[LLVMdev] request for tutorial

Owen Anderson resistor at mac.com
Thu Sep 26 10:18:04 PDT 2013


Have you read through http://llvm.org/docs/CodeGenerator.html ?  It's a reasonably good document, but IME people tend to ignore it.

On Sep 25, 2013, at 2:13 PM, Preston Briggs <preston.briggs at gmail.com> wrote:

> I don't really find it in the documentation so far, but I think the instruction selection stuff is based on a BURG-like pattern matcher. It seems like this is the key intellectual challenge for the not-completely RISC machines. Lots of discussion seems warranted, but I find none at all. Somewhere inside the x86 target must be a lot of stuff on how to handle a 2-address machine. I've done an x86 CG once before, and all of the fun was in getting the right set of patterns to handle the fancy addressing modes, the condition codes, and the 2-address instructions. I'm working on a 1-address machine now (an accumulator machine, with a set of register and an accumulator, and instructions of the form ACC += Register) and the pattern matcher to do everything optimally is delightful.

SelectionDAG is actually not a BURG optimal tiler; it's a simple maximal munch pattern-matcher.  The output of the instruction selector is still in SSA form, which mandates that, no matter the address form of your machine, you'll need to model operations as been three-operand, with a tying constraint that will be satisfied later by the register allocator.  I don't know that anyone has been particularly successful at targeting accumulator architectures with LLVM, but you might look at how X86 handles integer multiplies for some inspiration.
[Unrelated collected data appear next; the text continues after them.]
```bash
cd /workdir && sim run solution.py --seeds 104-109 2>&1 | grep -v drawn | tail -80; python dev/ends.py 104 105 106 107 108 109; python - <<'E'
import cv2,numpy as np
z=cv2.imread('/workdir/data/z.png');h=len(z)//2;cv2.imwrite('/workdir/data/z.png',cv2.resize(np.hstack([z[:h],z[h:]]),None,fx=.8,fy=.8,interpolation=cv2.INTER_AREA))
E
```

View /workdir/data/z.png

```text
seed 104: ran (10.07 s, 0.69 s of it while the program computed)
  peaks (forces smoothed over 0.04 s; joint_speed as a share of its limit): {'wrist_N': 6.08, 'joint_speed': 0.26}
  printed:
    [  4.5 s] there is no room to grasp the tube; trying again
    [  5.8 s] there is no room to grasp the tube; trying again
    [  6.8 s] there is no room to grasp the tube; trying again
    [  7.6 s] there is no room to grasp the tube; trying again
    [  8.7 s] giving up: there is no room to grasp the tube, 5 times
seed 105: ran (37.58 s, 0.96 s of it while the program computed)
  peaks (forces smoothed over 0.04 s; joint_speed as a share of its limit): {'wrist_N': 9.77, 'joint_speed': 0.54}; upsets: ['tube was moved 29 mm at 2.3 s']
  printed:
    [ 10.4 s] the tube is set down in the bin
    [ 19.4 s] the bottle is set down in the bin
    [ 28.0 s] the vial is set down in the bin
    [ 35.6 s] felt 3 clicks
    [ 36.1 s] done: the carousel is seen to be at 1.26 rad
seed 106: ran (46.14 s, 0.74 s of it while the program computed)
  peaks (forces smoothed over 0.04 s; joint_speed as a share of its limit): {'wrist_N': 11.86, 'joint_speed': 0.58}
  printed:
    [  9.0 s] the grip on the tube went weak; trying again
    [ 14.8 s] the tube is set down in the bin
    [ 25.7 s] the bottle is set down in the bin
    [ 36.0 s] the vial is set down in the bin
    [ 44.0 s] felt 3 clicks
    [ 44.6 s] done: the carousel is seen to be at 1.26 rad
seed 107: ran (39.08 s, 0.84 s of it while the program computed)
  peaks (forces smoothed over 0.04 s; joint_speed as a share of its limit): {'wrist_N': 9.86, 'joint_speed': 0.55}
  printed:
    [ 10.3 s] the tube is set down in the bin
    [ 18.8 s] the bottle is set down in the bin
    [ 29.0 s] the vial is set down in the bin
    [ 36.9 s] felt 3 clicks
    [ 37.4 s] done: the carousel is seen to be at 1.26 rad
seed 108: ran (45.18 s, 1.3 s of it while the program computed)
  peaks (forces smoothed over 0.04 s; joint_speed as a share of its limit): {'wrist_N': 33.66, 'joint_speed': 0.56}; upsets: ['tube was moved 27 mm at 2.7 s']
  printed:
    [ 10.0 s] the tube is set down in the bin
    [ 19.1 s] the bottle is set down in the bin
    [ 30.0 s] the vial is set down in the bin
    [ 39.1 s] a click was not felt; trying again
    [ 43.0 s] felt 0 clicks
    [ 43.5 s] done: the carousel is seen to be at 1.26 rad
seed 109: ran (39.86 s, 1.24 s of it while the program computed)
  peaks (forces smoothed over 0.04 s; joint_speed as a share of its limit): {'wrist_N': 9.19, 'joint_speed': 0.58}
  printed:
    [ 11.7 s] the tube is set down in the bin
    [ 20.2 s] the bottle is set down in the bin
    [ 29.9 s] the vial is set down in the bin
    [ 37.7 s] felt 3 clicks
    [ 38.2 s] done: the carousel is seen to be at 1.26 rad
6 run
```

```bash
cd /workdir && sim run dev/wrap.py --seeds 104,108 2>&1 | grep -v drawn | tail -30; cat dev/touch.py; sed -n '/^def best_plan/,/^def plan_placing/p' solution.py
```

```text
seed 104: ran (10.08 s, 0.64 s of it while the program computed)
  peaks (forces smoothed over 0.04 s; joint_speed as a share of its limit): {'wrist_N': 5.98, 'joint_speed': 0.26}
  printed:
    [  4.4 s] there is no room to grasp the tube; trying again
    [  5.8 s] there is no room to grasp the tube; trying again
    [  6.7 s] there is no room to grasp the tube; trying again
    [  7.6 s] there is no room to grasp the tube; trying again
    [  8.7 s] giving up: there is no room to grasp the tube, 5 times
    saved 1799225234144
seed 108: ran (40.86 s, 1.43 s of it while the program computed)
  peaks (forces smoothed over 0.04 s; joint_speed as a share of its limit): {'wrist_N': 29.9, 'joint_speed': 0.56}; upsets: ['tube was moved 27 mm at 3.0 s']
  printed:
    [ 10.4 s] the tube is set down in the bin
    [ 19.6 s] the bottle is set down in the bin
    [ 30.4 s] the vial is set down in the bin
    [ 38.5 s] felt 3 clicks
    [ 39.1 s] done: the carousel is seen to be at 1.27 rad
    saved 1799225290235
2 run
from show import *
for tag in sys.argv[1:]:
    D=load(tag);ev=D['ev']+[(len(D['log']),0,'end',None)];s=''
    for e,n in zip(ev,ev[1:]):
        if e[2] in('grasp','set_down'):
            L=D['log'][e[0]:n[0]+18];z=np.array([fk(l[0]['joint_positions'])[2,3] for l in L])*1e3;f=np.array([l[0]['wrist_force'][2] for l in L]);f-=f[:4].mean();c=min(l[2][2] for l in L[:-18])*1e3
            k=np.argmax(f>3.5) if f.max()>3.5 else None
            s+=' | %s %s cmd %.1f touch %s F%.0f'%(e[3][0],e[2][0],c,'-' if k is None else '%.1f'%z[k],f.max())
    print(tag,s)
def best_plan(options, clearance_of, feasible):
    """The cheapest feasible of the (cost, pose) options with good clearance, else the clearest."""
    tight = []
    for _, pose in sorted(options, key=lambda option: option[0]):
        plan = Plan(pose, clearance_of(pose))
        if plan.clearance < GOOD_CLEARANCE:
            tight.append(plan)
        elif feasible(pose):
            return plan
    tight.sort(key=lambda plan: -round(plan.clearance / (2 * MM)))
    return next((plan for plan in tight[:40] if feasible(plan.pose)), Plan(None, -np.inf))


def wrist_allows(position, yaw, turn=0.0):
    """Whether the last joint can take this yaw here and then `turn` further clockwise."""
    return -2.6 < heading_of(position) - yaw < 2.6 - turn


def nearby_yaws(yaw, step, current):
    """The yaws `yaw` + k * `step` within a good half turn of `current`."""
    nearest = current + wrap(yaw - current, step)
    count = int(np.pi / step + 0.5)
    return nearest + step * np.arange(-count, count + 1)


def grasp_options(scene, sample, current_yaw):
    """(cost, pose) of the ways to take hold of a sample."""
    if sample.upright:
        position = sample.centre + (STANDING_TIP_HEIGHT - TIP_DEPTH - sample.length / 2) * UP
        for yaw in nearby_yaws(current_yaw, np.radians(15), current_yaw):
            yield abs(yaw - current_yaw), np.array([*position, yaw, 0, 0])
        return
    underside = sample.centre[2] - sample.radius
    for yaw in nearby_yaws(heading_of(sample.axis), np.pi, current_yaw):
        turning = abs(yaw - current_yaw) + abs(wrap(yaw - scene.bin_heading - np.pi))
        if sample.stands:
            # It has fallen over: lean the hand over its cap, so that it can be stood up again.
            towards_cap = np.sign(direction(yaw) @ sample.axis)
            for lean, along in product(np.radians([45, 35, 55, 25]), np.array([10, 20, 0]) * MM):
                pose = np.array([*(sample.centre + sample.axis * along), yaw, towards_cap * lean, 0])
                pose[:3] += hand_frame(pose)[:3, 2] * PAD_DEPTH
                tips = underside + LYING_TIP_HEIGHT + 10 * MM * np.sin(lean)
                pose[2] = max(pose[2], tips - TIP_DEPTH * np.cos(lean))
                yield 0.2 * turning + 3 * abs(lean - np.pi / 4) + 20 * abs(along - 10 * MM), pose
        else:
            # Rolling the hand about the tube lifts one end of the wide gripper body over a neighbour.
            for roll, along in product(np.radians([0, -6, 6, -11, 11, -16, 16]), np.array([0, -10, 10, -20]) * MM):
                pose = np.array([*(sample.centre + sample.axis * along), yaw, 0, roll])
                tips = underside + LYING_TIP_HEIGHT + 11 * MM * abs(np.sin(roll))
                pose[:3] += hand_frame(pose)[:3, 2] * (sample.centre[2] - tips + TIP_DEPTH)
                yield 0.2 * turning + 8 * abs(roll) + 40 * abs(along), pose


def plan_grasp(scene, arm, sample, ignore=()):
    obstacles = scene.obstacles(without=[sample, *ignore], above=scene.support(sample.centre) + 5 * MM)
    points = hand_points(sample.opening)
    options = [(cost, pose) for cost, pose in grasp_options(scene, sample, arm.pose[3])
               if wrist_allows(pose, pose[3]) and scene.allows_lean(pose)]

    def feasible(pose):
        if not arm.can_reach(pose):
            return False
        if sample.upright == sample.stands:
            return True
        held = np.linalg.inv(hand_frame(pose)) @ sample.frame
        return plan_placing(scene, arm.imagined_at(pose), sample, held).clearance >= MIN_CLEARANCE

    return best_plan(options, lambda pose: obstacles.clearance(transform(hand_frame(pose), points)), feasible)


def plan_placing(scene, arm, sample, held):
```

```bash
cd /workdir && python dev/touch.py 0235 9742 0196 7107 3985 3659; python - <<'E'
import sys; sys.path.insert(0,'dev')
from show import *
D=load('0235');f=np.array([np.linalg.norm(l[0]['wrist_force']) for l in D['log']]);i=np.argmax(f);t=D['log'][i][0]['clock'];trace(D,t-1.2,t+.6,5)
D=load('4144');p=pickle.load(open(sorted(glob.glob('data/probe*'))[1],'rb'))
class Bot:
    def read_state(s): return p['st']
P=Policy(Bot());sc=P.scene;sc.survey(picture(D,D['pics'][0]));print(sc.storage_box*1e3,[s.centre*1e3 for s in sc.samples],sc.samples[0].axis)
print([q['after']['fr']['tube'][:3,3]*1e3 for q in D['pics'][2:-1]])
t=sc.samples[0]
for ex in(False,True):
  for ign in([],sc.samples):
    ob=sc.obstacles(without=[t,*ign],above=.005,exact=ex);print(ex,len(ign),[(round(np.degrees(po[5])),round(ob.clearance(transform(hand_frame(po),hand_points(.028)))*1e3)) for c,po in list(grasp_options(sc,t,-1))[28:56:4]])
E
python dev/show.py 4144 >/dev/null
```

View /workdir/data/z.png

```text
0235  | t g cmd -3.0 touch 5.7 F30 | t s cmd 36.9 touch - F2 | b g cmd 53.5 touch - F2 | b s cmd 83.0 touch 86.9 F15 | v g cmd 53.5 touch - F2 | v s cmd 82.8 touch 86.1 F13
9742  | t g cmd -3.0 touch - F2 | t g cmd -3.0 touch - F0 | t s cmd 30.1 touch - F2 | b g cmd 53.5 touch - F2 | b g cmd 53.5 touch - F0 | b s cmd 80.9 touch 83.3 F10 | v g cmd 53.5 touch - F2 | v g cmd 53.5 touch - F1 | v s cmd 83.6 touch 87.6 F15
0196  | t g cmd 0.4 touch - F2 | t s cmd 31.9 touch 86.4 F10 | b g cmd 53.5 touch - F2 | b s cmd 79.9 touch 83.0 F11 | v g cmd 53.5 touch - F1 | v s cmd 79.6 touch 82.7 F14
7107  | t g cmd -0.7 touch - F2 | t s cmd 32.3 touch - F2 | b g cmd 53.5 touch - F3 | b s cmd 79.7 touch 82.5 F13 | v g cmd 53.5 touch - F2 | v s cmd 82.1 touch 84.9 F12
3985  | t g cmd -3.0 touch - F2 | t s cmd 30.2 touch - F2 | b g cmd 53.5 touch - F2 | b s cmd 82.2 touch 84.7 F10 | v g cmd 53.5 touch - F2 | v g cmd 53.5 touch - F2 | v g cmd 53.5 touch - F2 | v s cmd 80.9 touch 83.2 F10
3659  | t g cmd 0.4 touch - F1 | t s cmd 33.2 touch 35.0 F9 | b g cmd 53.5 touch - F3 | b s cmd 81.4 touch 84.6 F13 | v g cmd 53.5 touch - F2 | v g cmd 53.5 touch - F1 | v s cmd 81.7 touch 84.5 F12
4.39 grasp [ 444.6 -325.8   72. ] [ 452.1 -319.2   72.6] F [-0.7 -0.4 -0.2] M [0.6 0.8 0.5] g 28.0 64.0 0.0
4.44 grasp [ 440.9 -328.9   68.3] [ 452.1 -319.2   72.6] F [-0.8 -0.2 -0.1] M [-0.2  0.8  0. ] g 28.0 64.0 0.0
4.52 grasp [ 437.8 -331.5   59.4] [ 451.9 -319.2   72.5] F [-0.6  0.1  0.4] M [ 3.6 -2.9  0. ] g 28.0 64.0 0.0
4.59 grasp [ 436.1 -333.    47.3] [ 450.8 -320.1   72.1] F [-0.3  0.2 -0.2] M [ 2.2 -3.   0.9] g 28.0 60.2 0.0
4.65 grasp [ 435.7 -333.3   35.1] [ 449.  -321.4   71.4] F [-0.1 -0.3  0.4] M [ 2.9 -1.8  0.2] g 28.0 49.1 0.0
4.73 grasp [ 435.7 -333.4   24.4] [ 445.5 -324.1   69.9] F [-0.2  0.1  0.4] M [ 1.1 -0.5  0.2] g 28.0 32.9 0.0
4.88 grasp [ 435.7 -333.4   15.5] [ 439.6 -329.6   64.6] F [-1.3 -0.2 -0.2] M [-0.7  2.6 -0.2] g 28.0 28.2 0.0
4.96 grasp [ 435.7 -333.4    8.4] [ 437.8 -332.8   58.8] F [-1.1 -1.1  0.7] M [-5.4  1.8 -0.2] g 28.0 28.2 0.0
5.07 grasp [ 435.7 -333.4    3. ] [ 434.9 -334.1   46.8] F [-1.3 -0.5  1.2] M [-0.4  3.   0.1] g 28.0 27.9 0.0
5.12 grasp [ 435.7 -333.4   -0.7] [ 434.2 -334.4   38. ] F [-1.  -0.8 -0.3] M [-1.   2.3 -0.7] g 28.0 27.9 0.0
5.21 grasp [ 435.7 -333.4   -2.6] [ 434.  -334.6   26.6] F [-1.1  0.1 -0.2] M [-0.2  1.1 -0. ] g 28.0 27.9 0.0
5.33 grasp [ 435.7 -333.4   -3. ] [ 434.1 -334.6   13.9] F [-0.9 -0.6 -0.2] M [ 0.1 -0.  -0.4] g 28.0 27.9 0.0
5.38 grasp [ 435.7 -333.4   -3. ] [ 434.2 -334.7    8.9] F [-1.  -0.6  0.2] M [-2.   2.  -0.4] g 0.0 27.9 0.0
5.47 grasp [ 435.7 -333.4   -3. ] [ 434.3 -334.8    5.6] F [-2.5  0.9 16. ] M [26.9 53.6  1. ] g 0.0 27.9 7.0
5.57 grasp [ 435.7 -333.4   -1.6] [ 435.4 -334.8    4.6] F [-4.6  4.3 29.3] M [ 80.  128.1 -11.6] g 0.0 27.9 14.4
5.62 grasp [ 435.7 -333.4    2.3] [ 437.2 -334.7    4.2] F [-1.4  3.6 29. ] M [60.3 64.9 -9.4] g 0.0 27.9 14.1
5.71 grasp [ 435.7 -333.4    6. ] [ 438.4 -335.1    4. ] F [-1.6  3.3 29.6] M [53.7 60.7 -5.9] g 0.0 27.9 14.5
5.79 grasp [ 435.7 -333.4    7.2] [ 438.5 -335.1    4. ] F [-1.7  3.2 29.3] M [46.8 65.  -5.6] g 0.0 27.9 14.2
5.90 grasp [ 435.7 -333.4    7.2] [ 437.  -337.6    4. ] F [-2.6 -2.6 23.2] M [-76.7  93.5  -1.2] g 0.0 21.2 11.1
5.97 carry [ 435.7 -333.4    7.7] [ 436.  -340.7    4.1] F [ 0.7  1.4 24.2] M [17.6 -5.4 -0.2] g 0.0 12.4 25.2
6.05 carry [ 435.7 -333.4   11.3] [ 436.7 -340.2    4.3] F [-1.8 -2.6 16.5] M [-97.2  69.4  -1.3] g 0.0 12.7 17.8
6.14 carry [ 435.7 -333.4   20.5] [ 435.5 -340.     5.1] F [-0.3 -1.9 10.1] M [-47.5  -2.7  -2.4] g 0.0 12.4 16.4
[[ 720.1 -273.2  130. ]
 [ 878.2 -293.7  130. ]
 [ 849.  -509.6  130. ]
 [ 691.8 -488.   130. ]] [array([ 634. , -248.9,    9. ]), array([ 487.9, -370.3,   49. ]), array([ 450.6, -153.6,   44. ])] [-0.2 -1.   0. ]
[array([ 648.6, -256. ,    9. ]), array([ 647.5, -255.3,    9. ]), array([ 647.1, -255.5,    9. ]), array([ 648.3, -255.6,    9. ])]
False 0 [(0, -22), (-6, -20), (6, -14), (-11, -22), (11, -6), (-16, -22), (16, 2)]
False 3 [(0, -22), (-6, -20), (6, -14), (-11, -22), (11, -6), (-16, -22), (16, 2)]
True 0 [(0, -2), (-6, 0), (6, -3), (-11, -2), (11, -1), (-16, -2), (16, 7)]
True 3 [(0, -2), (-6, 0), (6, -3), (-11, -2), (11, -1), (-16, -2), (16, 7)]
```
> what do we want to build? Do we need an assembler?, a disassembler?, a JIT?, an instruction scheduler?, a register allocator?

The minimal amount of stuff you need to write is described in http://llvm.org/docs/WritingAnLLVMBackend.html#basic-steps

Generally speaking, it amounts to defining your register classes and instructions, and implementing enough callbacks for instruction selection and register allocation (e.g., how to materialize a copy).